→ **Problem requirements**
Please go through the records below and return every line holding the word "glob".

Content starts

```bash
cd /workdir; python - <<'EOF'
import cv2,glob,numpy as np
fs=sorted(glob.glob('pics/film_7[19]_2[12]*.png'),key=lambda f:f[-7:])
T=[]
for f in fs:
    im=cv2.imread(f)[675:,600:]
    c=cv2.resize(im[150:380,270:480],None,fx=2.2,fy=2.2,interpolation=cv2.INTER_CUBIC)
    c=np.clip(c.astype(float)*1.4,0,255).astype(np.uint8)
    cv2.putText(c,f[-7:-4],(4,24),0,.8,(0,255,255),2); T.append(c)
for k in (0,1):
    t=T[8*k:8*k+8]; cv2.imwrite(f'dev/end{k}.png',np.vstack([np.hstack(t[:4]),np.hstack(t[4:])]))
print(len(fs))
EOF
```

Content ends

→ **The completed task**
import cv2,glob,numpy as np
fs=sorted(glob.glob('pics/film_7[19]_2[12]*.png'),key=lambda f:f[-7:])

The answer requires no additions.